Deutsche Visums-Vergabe: Arme müssen draußen bleiben

Die Regierung veröffentlicht erstmals, wie häufig Visa abgelehnt werden. Besonders oft scheitern etwa Antragsteller aus afrikanischen Staaten und der Türkei.

Visa aus der Türkei werden doppelt so häufig abgelehnt wie im Durchschnitt: Generalkonsulat in Istanbul. Bild: dpa

Die Bundesregierung hat erstmals Zahlen dazu veröffentlicht, wie hoch die Ablehnungsquoten von Visumsanträgen in verschiedenen Ländern sind. Aus einer Antwort auf eine Kleine Anfrage der Linke-Fraktion im Bundestag geht hervor, dass sich die Zahl der Ablehnungen in den Jahren 2000 bis 2009 fast verdoppelt hat - von 6 auf 10 Prozent der gestellten Anträge. Die Ablehnungsquoten variieren sehr stark zwischen unterschiedlichen Ländern.

Visa aus der Türkei werden doppelt so häufig abgelehnt wie im weltweiten Durchschnitt. In Ankara, wo die Bewerber aus den ländlichen Gebieten anlaufen, liegt sie mit 28 Prozent besonders hoch.

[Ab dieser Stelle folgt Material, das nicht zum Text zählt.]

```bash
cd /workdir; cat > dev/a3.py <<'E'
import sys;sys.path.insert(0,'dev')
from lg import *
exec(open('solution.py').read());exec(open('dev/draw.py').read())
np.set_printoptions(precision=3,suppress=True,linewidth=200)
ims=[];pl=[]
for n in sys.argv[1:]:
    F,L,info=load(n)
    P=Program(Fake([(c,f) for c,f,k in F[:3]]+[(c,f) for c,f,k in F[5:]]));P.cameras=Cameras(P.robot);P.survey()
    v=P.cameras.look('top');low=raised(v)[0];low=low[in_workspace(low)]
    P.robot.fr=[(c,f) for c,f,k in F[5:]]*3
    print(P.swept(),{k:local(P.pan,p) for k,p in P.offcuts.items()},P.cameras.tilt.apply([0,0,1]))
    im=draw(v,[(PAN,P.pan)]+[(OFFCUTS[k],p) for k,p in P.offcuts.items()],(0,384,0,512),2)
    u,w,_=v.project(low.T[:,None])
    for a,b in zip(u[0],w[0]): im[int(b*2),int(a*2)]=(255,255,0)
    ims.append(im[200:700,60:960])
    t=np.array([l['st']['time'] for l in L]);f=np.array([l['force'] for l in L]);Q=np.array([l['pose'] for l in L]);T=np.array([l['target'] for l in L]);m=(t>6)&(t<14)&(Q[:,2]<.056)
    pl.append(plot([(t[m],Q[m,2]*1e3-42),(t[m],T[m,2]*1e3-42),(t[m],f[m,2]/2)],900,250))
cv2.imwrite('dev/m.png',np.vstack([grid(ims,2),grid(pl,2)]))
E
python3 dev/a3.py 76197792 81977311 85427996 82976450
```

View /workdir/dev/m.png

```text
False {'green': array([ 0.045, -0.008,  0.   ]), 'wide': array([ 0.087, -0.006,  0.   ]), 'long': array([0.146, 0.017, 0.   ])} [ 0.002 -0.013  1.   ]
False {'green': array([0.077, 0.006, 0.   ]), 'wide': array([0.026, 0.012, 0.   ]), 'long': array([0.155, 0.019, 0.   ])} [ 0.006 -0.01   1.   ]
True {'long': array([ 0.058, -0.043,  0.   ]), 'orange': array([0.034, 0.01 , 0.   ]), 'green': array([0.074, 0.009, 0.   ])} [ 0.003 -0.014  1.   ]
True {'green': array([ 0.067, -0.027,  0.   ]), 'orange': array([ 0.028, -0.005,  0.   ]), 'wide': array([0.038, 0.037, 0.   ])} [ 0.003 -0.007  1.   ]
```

Am häufigsten werden Anträge aus afrikanischen Staaten abgelehnt, für 2009 lag die Ablehnungsquote in Guinea bei 54 Prozent, in Ghana bei 37 Prozent. Die Zahlen berücksichtigen keine Fälle, in denen kein Antrag gestellt wird, weil Botschaftsmitarbeiter die Auskunft erteilten, er habe keine Aussicht auf Erfolg.

Die Zahlen waren bislang nie offengelegt worden. Die Bekanntgabe würde Versuche des Visumsmissbrauchs begünstigen und könnte sich nachteilig auf die bilateralen Beziehungen zu einzelnen Staaten auswirken, sagte ein Sprecher des Auswärtigten Amts der taz.

Sevim Dagdelen, die integrationspolitische Sprecherin der Linke-Bundestagsfraktion, führt die Unterschiede in den Ablehnungsquoten auf eine "soziale Selektion" zurück. "Denn es sind insbesondere Menschen ohne regelmäßige Einkünfte und Ledige aus afrikanischen Ländern und aus der Türkei, denen gezielt ein Besuchsvisum verweigert wird", sagt Dagdelen. Sozial schlechter gestellte Menschen hätten keine Chance, Bekannte in Deutschland zu besuchen. "Ihnen wird in der Praxis pauschal mangelnde Rückkehrbereitschaft unterstellt."

Bei Visumsanträgen wird die sogenannte Rückkehrbereitschaft der Antragsteller geprüft. Dadurch erhalten die einzelnen Behördenmitarbeitern einen gewissen Spielraum, den Kritiker als "Willkür" ansehen. Die Rückkehrbereitschaft kann in der Praxis bereits angezweifelt werden, wenn jemand nicht fest angestellt ist. Ein Indikator sei der "Verwurzelungsgrad des Antragsstellers in seinem Heimatland, der unter anderem durch familiäre und wirtschaftliche Verbindungen bestimmt wird", argumentiert das Auswärtige Amt in seiner Antwort.

Der integrationspolitische Sprecher der Grünen im Bundestag, Memet Kilic, meint, man müsse entweder messbare Kriterien entwickeln oder die Prüfung der Rückkehrbereitschaft grundsätzlich fallen lassen. Der integrationspolitische Sprecher der FDP-Fraktion im Bundestag, Serkan Tören, sagt hingegen, man müsse den Entscheidern einen "gewissen Spielraum" überlassen. Zu den unterschiedlich hohen Ablehnungsquoten in verschiedenen Länder sagt Tören: "Ich glaube nicht, dass dahinter eine politische Absicht steckt." Mit einigen Staaten, etwa der Türkei, gebe es noch keine Rückführungsvereinbarungen im Fall eines illegalen Aufenthaltes. "Möglicherweise ist die Visa-Vergabe deshalb restriktiver."

Hans-Peter Uhl, der innenpolitische Sprecher der Unionsfraktion im Bundestag, sagt, es sei klar, dass die Rückkehrbereitschaft in solchen Ländern besonders genau geprüft werden müsse, aus denen zuvor besonders viele Menschen illegal eingewandert sind.